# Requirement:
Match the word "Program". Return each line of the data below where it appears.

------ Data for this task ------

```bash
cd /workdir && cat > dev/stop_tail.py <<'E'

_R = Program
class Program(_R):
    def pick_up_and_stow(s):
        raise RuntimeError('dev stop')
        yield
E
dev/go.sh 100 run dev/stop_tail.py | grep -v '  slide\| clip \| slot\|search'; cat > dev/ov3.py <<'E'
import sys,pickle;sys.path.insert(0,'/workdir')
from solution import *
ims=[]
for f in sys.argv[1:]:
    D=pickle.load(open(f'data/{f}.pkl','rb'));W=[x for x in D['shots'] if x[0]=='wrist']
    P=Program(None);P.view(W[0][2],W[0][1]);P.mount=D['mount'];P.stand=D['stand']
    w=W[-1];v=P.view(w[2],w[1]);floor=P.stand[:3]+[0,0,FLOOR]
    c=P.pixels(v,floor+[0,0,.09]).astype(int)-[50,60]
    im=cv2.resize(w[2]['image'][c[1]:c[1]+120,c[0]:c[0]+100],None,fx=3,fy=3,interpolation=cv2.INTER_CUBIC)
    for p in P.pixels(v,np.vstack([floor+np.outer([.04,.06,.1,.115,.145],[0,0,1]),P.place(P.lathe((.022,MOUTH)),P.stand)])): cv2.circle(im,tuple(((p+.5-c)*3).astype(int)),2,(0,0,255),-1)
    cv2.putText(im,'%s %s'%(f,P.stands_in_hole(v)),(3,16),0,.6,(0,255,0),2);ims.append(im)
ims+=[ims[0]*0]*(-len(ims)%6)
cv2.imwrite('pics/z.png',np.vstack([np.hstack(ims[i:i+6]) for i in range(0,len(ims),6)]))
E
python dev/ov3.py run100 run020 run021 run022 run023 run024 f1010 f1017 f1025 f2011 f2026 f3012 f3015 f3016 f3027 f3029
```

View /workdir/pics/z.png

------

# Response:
_R = Program
class Program(_R):
    P=Program(None);P.view(W[0][2],W[0][1]);P.mount=D['mount'];P.stand=D['stand']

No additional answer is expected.